Extended Data Figure 4. Comparison and investigation of models.
a, Pair-wise comparison of fine-scale X chromosome structural models by RMSD analysis. Each pixel represents an RMSD value for a pair-wise comparison of two models. Lighter pixels indicate structures of higher similarity (low RMSD). Diagonal elements have been excluded. The order of 200 models in each panel was determined by hierarchical clustering of the RMSD values. Numbers shown are the mean RMSD values and the standard deviations for all the comparisons for each cell calculated by comparing the Hi-C contact particles. b, Cell-to-cell comparison of 200 fine-scale X chromosome structural models by RMSD analysis. Each pixel represents an RMSD value for a pair-wise comparison of two models. c, Fine-scale X chromosome structures calculated from cell-1 and cell-3 datasets, and a structure from the combined dataset. Colours indicate chromosomal positions as shown. Scale bar, 1 μm. d, Typical structure calculated using a randomised dataset, where the interacting points for cell-1 have been shuffled with a pairing probability proportional to one over the square root of the sequence separation. Colours and scale as shown in c. e, Distribution of measurements of depth from the surface for five loci P1 - P5 (Fig. 3e) in 1200 X chromosome models (200 fine-scale models for each of the six cells). Whiskers on box plots define 10th and 90th percentiles and the outliers are shown as individual dots.

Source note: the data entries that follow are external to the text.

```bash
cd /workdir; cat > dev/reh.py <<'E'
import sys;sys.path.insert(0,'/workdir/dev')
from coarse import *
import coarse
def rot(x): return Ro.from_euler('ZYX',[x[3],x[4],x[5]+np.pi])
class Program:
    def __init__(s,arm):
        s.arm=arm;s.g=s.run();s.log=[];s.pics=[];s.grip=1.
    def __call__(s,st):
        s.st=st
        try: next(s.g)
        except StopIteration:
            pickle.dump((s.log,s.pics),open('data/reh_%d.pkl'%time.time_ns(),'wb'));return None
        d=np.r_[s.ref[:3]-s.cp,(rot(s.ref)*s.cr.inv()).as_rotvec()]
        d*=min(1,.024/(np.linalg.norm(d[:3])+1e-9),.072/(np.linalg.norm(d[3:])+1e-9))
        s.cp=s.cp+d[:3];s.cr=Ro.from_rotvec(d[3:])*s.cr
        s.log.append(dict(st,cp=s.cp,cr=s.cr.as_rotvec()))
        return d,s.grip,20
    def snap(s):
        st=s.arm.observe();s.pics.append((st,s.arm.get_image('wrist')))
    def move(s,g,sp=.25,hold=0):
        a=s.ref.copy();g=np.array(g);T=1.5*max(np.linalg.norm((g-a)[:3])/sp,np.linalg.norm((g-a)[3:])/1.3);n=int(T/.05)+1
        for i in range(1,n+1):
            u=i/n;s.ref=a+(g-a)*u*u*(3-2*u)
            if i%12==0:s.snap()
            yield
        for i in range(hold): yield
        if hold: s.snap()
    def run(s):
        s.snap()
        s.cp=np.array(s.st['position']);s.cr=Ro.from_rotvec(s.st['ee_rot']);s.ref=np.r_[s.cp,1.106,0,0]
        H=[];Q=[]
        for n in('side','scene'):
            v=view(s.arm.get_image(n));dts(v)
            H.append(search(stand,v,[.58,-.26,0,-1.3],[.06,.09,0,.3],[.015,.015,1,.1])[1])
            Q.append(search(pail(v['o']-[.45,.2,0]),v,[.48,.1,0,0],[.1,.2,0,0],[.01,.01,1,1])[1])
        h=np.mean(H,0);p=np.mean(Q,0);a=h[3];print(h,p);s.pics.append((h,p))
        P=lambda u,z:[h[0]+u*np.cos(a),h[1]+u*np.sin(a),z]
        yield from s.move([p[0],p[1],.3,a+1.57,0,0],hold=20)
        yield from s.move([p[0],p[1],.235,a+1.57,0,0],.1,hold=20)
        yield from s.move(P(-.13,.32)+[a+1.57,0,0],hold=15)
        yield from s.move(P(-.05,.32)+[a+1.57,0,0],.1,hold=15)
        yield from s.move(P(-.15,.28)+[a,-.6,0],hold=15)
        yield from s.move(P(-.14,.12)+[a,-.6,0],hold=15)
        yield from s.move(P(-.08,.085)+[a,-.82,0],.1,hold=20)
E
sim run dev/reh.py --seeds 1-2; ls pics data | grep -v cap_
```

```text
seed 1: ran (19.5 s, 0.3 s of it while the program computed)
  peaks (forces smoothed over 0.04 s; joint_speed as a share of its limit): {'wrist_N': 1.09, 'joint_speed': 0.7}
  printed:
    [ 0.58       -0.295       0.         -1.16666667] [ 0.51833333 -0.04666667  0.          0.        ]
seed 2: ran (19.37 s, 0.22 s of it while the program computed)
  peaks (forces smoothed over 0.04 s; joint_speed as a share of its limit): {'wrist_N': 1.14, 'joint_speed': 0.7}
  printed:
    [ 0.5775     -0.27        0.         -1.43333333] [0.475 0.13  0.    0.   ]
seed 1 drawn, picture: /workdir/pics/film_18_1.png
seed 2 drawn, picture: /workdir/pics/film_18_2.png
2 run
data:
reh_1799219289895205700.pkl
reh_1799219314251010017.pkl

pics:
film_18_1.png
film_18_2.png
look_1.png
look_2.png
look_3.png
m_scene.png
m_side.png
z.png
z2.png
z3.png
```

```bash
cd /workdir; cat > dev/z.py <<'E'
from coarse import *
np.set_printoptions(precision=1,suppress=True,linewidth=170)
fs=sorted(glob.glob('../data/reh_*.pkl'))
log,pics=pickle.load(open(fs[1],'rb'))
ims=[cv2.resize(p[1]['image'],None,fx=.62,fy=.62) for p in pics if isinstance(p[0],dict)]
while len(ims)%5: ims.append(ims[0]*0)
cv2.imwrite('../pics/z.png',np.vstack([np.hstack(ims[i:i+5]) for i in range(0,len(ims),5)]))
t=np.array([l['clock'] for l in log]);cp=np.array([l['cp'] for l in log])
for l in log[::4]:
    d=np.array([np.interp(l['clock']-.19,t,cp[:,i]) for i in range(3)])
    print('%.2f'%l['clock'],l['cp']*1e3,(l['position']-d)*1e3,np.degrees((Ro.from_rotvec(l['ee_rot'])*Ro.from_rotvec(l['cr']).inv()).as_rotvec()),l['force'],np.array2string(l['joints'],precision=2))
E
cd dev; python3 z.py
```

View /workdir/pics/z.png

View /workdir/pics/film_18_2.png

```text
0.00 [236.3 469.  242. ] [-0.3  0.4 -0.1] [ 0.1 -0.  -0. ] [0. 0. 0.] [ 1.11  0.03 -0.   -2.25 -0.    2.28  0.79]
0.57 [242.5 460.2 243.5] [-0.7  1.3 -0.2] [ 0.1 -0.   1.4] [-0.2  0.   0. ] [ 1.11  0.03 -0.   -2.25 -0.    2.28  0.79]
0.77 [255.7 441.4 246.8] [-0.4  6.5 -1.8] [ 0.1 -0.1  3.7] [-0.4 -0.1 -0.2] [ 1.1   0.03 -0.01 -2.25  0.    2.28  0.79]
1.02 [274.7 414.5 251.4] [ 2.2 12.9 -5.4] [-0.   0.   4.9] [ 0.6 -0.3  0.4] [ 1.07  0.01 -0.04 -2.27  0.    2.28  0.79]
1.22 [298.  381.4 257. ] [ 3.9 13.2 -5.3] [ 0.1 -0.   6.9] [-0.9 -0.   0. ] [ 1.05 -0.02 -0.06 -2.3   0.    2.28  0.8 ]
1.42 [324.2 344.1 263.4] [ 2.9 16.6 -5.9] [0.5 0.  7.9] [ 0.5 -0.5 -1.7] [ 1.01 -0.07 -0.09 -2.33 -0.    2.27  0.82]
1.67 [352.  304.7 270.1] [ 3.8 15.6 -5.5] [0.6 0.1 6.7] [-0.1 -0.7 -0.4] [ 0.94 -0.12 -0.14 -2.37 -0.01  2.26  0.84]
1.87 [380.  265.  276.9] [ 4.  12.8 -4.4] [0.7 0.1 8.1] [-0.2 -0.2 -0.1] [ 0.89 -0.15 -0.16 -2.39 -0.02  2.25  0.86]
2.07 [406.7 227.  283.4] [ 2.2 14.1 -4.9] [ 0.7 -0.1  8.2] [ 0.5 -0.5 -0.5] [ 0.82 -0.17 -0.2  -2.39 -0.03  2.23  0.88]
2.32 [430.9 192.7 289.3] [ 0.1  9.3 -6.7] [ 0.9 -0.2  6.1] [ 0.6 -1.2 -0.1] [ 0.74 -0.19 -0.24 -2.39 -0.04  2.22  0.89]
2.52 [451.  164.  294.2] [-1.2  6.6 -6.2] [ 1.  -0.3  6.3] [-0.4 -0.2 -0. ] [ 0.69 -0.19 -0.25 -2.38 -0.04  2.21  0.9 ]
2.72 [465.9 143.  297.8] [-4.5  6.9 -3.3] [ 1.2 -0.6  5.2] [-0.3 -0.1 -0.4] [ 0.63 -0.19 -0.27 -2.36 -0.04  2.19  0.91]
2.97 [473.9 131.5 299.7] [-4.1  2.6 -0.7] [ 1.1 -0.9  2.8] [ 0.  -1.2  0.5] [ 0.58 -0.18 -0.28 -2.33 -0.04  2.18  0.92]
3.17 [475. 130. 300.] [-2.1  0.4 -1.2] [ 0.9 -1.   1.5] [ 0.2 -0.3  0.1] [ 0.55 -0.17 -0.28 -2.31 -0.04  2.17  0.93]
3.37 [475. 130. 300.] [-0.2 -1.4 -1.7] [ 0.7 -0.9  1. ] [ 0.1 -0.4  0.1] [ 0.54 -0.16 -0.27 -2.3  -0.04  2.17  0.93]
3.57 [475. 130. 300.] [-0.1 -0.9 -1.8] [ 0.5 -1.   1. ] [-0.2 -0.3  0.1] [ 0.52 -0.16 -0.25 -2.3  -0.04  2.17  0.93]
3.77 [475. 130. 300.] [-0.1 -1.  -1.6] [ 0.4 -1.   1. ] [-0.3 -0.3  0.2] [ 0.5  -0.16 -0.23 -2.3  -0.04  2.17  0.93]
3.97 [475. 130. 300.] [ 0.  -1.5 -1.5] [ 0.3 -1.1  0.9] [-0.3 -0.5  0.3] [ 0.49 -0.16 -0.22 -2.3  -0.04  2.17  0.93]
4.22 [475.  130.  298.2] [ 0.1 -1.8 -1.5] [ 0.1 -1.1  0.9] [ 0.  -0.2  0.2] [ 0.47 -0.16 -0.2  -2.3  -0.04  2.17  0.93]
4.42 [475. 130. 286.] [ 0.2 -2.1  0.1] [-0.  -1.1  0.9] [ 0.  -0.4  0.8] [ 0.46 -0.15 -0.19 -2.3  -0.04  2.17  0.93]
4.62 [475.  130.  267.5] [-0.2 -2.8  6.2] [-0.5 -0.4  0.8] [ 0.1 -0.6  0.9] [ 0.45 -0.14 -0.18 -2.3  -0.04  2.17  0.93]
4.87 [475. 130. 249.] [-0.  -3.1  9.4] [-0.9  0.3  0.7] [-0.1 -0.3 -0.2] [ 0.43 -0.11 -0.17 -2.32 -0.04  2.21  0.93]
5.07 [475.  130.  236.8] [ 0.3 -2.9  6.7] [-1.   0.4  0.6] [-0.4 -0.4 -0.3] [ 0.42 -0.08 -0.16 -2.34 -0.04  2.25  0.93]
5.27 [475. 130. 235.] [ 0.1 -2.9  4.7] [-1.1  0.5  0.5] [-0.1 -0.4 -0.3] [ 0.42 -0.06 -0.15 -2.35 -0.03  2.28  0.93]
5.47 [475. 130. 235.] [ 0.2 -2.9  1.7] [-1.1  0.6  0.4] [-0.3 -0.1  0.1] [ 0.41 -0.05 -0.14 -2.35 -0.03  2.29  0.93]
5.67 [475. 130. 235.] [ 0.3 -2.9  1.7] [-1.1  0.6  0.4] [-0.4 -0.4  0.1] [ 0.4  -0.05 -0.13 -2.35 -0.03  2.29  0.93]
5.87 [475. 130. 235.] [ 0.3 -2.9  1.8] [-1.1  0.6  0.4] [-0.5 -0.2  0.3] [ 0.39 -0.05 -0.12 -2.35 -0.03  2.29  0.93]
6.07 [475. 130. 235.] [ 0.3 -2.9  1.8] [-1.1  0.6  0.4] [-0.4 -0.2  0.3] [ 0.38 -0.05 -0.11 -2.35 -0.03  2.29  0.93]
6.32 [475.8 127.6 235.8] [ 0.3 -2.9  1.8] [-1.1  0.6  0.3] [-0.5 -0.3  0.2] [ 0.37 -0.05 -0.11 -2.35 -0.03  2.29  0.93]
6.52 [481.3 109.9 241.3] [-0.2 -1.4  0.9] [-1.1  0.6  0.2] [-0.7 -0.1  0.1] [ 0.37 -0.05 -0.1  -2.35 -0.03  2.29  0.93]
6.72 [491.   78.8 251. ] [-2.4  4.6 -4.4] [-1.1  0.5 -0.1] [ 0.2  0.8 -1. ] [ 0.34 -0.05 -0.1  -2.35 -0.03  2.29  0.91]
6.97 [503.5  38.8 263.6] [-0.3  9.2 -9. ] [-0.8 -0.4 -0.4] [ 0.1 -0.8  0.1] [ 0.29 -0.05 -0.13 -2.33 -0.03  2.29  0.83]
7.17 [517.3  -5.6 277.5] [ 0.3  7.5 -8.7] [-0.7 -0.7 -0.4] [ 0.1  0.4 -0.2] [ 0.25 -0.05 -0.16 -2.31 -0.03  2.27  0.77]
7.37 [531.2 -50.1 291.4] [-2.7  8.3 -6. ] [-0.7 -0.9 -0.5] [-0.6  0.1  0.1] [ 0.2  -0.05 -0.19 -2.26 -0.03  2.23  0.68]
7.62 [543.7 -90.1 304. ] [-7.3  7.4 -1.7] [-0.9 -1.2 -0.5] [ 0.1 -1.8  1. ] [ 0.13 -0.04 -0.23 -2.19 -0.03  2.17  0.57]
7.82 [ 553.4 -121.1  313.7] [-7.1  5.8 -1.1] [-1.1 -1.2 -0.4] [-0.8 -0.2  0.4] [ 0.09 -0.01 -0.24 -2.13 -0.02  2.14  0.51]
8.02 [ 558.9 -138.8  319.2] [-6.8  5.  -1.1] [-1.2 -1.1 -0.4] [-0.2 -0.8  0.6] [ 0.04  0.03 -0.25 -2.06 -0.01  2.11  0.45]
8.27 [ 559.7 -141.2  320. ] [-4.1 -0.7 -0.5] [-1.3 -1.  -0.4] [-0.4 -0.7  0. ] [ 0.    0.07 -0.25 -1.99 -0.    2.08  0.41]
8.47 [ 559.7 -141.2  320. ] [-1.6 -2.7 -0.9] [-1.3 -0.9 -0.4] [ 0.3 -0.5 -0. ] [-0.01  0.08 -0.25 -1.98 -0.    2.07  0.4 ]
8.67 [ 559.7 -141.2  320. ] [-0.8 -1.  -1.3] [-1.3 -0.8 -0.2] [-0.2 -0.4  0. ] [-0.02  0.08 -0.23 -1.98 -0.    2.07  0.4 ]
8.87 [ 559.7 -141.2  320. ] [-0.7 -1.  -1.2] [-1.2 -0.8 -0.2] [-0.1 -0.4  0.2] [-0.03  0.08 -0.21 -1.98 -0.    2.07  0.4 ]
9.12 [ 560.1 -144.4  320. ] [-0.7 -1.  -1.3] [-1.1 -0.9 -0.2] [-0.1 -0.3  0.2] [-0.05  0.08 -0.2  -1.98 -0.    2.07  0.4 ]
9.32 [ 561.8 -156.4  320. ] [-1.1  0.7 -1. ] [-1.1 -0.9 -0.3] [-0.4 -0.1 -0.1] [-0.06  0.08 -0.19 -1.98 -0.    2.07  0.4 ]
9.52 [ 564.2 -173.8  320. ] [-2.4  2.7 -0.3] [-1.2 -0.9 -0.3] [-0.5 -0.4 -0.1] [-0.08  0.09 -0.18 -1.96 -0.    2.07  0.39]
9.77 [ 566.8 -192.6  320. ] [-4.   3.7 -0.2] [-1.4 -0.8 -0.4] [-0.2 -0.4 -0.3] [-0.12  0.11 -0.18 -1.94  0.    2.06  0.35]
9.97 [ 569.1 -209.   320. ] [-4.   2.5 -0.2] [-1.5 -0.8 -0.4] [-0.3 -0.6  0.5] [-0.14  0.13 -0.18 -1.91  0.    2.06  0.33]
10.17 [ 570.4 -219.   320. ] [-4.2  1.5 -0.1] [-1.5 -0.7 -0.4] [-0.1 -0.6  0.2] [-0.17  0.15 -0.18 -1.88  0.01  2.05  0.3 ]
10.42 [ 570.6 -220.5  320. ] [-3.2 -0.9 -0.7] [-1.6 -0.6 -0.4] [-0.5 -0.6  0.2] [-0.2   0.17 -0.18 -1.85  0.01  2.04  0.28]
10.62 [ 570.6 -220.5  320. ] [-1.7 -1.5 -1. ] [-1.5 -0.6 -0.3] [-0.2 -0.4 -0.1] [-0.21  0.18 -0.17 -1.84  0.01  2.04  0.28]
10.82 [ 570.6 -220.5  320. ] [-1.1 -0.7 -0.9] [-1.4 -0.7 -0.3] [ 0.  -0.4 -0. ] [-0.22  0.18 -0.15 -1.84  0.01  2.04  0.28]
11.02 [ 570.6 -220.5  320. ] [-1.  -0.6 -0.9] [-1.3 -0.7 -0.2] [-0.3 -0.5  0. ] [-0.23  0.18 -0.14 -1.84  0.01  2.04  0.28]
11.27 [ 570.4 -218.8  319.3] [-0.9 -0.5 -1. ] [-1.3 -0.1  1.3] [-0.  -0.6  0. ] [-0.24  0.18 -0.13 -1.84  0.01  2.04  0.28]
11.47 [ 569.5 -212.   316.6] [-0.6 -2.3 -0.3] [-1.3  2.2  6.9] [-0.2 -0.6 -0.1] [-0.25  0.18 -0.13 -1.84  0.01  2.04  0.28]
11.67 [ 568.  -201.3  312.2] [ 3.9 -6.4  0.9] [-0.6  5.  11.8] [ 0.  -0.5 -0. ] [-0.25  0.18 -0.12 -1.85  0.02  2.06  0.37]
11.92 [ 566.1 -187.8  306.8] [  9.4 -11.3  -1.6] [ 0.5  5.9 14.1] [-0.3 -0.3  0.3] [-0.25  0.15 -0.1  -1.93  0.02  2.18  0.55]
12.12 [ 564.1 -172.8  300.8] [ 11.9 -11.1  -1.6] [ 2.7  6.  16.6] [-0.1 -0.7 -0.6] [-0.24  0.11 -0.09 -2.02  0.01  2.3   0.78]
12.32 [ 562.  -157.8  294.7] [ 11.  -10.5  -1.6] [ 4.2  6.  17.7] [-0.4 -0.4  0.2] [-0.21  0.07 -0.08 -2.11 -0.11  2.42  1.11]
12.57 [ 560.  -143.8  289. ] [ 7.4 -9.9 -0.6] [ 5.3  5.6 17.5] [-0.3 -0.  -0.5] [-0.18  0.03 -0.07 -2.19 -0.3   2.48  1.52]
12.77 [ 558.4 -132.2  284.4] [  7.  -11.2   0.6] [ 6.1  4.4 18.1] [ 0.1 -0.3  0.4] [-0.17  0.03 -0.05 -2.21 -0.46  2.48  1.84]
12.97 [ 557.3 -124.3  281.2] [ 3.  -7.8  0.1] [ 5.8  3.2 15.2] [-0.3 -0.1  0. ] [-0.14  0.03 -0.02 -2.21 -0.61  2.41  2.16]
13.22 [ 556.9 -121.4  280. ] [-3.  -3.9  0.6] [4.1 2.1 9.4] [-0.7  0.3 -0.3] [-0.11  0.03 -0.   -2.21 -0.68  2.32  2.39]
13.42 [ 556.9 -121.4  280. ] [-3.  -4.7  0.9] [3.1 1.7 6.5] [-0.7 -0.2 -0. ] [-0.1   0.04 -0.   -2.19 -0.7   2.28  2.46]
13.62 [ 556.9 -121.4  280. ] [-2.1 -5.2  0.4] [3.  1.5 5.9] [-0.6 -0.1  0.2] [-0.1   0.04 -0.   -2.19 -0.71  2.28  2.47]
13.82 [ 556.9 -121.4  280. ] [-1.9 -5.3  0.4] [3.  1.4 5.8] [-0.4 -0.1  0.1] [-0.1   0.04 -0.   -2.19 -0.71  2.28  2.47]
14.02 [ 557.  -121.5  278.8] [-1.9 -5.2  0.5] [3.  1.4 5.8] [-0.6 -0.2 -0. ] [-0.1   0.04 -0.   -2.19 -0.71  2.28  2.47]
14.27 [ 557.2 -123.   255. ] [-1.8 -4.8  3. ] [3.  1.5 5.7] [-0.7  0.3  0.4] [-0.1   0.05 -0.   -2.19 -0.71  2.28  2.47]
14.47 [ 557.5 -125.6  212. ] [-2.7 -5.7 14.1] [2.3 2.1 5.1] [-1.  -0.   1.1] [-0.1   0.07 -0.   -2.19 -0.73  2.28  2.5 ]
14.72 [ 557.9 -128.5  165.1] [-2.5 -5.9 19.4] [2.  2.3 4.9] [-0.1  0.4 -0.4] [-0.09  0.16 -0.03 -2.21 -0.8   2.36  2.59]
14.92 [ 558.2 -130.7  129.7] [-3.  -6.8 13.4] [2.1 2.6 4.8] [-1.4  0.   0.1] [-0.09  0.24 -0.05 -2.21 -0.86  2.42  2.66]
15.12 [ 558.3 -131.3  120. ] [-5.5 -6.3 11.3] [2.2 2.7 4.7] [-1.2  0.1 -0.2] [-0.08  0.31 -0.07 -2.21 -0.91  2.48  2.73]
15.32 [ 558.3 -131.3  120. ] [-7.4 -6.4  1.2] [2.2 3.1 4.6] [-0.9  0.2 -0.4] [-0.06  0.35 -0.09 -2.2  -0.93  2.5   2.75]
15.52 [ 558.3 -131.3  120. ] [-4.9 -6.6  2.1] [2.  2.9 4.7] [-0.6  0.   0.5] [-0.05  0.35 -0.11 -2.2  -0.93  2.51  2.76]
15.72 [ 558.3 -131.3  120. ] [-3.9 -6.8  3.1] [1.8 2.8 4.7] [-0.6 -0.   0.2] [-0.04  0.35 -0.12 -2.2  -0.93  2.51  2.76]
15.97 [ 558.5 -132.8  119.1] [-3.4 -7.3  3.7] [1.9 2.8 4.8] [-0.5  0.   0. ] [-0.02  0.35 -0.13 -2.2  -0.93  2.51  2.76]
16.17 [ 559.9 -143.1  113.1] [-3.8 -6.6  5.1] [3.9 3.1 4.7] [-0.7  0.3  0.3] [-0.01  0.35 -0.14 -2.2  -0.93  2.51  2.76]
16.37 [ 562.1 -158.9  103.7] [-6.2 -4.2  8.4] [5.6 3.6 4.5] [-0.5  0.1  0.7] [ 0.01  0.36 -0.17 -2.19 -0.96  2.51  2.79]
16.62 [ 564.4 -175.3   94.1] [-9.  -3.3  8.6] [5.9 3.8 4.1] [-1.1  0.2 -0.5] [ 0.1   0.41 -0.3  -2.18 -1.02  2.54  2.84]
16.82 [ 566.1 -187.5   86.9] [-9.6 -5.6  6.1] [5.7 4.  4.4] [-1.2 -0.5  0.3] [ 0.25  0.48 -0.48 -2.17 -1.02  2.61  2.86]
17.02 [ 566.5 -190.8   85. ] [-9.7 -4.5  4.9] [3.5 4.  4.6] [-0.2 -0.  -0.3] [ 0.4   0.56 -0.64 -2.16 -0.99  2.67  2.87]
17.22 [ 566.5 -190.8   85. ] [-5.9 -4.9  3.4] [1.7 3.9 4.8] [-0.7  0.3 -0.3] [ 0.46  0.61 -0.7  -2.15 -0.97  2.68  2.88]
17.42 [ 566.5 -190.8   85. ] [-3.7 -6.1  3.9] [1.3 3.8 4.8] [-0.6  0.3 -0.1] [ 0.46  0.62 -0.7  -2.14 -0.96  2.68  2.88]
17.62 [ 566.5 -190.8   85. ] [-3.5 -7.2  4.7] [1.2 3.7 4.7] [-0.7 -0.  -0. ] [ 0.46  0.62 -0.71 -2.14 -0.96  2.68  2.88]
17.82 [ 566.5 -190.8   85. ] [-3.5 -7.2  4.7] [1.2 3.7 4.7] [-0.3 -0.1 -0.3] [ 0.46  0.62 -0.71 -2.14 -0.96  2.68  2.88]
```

Extended Data Figure 5. Epigenomic landscape of chromosomes
a, Intra-domain contact enrichment for each quartile of trans-chromosomal contacting domains. b, Same as a but subtracting the mean quartile enrichment in each genomic distance emphasizing the differences shown in a. c, Using the same sets as in a but plotting the enrichment of inter-domain contacts within the same chromosome. d, Same as c but subtracting the mean quartile enrichment in each genomic distance. e, Percentage of cells in which high and low H3K4me3 enriched domains are trans-interacting. For each cell the domains with top 10th percentile trans intensity were defined as trans-interacting in that cell. We then counted for each domain the fraction of cells in which that domain was trans-interacting. Shown are the distributions of these fractions for H3K4me3 enriched and non-enriched domains (the top and bottom 25th percentiles, respectively). f, Distribution of the average LaminB1-DamID enrichment in chromosomal domains, color coded according to the enrichment value. g, Domains plotted according to their number of trans- and cis-chromosomal (but excluding intra-domain) contacts, color-coded as in f. The domain LaminB1-DamID enrichment and H3K4me3 peak density are highly anti-correlated (Spearman’s correlation = −0.73). h, Intra-domain contact enrichment for high vs. low quartile of domains stratified by their mean LaminB1-DamID enrichment. Error bars indicate 95% confidence intervals. i, Using the same sets as in h but plotting the enrichment of inter-domain contacts within the same chromosome. Error bars as in h. j, Lamin-B1 domains show a minor decrease in intra-domain contact intensities that might suggest less compacted domains, and significantly increased cis inter-domain contact, maybe due to lack of trans-chromosomal contacts. Topology of Lamin B1, H3K4me3 and trans-contacts on five-model bundles of low-resolution X chromosome models. Regions of low mapability have been excluded. Scale bar, 1 μm.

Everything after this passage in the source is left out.